The blow-up came when we were replacing the boards for the fall. We wanted to make sure everything was sturdy as the weather got colder, since to be honest we figured a non-trivial number of old people would be succumbing to the cold this winter, what with fuel so hard to come by. And right from the start Kurt and Kevin were snipping at each other. Snipping gave way to outright yelling.

Oh, a;lskdj. I'm too exhausted to finish this tonight. When my Dad got home late last night it meant I had to spend the whole night watching my mother. Too tire d now and I miss our old apartment, our old life. Holy God I msis it soo much.. Goodnight.

Friday, October 14, 2005

We're moving out

Monday, October 10, 2005

Tensions run high. Not really sure how much I can/should say beyond that. Not really sure how much I know beyond that either. It's a landlord thing, basically. Things are coming to a head. I'm concerned. It could end very badly for us. Still sick and exhausted.
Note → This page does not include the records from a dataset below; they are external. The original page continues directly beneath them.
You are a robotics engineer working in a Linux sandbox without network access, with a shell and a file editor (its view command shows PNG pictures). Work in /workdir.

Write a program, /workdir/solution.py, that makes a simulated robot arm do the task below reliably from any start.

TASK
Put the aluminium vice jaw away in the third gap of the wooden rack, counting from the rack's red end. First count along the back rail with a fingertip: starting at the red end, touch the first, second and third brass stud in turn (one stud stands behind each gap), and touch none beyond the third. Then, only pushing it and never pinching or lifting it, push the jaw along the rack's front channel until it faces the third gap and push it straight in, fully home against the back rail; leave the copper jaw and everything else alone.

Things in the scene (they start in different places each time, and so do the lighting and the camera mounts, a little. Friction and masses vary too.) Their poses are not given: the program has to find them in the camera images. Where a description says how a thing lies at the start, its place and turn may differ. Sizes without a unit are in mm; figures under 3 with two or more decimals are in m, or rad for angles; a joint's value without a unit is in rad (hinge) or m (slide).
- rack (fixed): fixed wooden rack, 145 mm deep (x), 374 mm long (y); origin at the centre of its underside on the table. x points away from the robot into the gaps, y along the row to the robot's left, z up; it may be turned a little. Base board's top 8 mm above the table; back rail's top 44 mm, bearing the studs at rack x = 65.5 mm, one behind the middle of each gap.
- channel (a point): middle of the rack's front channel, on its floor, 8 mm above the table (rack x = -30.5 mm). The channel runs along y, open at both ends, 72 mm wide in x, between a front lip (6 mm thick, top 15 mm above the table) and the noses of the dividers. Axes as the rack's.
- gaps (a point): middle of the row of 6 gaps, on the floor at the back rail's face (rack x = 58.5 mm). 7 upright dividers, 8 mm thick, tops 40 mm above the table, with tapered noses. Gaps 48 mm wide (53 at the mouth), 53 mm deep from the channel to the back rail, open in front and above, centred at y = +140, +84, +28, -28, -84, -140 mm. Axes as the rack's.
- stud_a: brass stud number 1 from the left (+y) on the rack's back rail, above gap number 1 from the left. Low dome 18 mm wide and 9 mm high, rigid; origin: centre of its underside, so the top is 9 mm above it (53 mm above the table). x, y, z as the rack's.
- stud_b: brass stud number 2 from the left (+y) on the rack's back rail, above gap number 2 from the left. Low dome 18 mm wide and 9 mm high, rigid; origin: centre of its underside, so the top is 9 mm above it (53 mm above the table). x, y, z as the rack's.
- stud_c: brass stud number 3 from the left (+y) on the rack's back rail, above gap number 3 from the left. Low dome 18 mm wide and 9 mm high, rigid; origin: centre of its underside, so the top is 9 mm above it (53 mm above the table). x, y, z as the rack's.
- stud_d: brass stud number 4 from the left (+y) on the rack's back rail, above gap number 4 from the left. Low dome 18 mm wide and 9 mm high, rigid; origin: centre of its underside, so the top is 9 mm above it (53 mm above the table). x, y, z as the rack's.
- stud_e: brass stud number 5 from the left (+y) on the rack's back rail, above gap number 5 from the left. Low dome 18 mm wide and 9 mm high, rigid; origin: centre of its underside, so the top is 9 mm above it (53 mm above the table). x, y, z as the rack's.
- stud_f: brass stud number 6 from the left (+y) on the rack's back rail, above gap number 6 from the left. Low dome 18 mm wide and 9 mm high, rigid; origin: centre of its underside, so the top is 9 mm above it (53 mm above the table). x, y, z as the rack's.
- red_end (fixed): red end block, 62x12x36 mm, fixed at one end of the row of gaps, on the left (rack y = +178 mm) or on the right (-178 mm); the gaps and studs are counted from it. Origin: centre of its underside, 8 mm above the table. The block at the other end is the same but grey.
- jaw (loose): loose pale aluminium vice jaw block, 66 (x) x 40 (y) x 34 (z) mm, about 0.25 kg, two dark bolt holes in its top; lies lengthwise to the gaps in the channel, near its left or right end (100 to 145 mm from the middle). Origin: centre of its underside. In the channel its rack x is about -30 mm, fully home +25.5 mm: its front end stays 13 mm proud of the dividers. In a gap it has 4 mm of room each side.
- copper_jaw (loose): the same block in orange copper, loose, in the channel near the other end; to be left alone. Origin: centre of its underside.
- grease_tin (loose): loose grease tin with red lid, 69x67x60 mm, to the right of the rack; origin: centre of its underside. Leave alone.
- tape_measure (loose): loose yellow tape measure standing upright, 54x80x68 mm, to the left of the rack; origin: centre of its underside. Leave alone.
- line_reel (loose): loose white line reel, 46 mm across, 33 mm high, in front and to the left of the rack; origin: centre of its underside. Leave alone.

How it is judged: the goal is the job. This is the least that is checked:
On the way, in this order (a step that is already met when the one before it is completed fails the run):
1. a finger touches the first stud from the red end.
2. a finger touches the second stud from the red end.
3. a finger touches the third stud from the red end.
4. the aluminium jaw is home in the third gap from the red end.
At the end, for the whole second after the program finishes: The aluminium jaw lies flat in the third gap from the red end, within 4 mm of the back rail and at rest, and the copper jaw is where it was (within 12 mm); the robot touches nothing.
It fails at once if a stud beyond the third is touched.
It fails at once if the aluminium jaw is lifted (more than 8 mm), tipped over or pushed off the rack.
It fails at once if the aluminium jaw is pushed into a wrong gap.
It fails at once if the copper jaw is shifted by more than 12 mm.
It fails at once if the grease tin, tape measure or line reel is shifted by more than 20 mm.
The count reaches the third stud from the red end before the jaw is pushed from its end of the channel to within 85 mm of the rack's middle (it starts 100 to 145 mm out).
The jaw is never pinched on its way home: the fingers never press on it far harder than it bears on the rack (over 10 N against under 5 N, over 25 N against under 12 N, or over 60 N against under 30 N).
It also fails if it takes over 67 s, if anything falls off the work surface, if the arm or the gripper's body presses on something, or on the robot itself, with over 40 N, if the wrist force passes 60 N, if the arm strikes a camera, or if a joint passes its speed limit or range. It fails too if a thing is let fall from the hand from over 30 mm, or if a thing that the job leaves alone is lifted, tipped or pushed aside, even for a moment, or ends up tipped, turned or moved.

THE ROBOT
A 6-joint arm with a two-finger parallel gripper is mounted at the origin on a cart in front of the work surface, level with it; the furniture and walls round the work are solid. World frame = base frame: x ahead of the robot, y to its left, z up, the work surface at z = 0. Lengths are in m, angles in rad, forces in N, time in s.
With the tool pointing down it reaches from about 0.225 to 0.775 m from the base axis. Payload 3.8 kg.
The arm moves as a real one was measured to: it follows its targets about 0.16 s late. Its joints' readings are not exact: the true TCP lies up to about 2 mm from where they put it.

Thursday, October 06, 2005

Still sick. Coughing, achey.

I don't know why I acted, a few days ago, like it was this big revelation that I wanted to write for a living. I ALREADY write/wrote for a living, of course--what I mean is write fiction/comics for a living. That's what the whole purpose of this blog was at first, remember? Getting out of that funk I was in. I agree with all the writers who say there's no such thing as writer's block--there's just unproductive patterns you get into that you need to muster the willpower to get out of. To break out of. The Outbreak--that was the origin of the name, if you recall. Go back and check the first entries and see. And then lo and behold, out come the revenants. Is this what Alanis would call ironic? I can't remember anymore.

Cough, cough.

I've been rereading Clive Barker's Books of Blood lately, a) because there's nothing else to do; b) because it's October and it reminds me of Halloween, which I guess very few kids will be celebrating this year, huh?; c) because life is a giant Clive Barker story now, so why not? If things were normal I'd take solace in the fact that Clive was over 30 when he became the Hot New Thing with these books. I've still got a few years to accomplish something lest the sneaking suspicion that I'm worthless, which I used to assuage by hooking up with lots of girls and now try to ameliorate by creating fiction and stuff, actually become a reality. Or I would if things were the way they used to be. Maybe there'll still be a market for this stuff in a few years, maybe not. Who knows. No new TV season this fall. that's a bad sign, right? I really wanted to learn what was going on in Lost. Were the Sopranos supposed to come back this fall, or was it next year? Star Wars III? Cough cough cough cough cough.

Tuesday, October 04, 2005

Sick

Amy got sick over the weekend. Bad cold, cough, a fever. The fever broke overnight on Saturday, so that's a relief, because most of the clinics don't seem to be open anymore around here. Now I have the cold and I feel like hell. The drug store was out of cold medicine. How does that happen? My guess is that people are hoarding. We should have.